Pour entreprendre cette quête de soi, Apollinaire procède à un dédoublement de personnalité, comme dans "Cortège" lorsqu'il écrit : "Un jour je m'attendais moi-même" ou encore "Je me disais Guillaume il est temps que tu viennes" avec l'écho dans "À la santé" : "Guillaume qu'es-tu devenu".
Parfois ce dédoublement se lit dans l'alternance des pronoms personnels : ainsi le je, le il mais aussi le tu peuvent désigner le poète, comme c'est le cas dans "Zone" : "A la fin tu es las".

Enfin, la quête de soi se lit dans le recours à la mémoire à l'oeuvre dans tout le recueil. La part autobiographique est importante, nous l'avons vu. Par la poésie, Apollinaire cherche à se recomposer.

Pour réviser Alcools (1)

Quatre questions d'ensemble ont été retenues pour l'épreuve orale : le lyrisme, l'amour, la quête de soi et l'automne. Elles s'interpénètrent dans le recueil.

Sur le lyrisme 
Breton disait d'Apollinaire qu'il était "le lyrisme en personne, qu'il traînait sur ses pas le cortège d'Orphée".

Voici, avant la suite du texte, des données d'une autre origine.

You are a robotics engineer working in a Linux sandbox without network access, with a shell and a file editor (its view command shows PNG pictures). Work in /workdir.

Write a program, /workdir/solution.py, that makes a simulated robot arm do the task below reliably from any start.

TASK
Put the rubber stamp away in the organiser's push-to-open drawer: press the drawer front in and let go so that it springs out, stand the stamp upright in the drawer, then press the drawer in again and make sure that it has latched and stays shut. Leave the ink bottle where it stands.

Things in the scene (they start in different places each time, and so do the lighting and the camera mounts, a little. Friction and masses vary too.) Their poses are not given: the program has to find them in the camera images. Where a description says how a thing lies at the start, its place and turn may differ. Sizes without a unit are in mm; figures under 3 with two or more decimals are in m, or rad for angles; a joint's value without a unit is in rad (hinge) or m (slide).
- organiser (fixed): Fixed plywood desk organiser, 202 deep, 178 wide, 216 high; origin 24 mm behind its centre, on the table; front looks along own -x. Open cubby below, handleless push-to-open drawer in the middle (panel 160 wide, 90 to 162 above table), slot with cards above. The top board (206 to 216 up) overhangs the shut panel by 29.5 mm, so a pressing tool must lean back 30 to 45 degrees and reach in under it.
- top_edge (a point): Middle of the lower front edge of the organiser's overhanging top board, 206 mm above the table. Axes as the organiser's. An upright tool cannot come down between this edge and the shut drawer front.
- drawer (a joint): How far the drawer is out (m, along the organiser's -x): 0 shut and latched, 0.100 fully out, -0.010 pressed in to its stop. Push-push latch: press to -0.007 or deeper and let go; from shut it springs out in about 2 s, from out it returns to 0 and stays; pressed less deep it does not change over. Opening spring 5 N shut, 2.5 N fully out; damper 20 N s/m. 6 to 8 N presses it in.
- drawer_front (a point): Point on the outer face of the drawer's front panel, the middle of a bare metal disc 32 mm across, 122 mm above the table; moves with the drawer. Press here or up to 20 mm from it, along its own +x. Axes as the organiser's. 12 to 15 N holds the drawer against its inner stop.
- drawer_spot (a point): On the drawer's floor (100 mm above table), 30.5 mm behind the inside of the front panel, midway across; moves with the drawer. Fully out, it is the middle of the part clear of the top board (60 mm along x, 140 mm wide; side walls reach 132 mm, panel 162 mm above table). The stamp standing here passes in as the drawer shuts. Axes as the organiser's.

Dans Alcools, le lyrisme exprime à l'aide d'images les sentiments du poète. Il est en outre constamment associé à la musique, comme dans la "Chanson du Mal-Aimé" où lyre rime avec délire :
Juin ton soleil ardente lyre
Brûle mes doigts endoloris
Triste et mélodieux délire
J'erre à travers mon beau Paris
Sans avoir le coeur d'y mourir 
Les thèmes du lyrisme peuvent être :
- la jeunesse perdue du poète : "A la santé"
- la fuite du temps : "Le Pont Mirabeau" avec un ton élégiaque qui fait écho au "Lac" de Lamartine dans l'image de l'eau pour évoquer temps qui passe.
- le renouveau attendu mais qui n'arrive pas est particulièrement à l'oeuvre dans "Mai" : depuis les poètes du Moyen Âge, le printemps est associé à la renaissance de la nature, propice à l'effusion lyrique. Ici les images heureuses de la nature sont ternies par des propos négatifs (cf lecture analytique).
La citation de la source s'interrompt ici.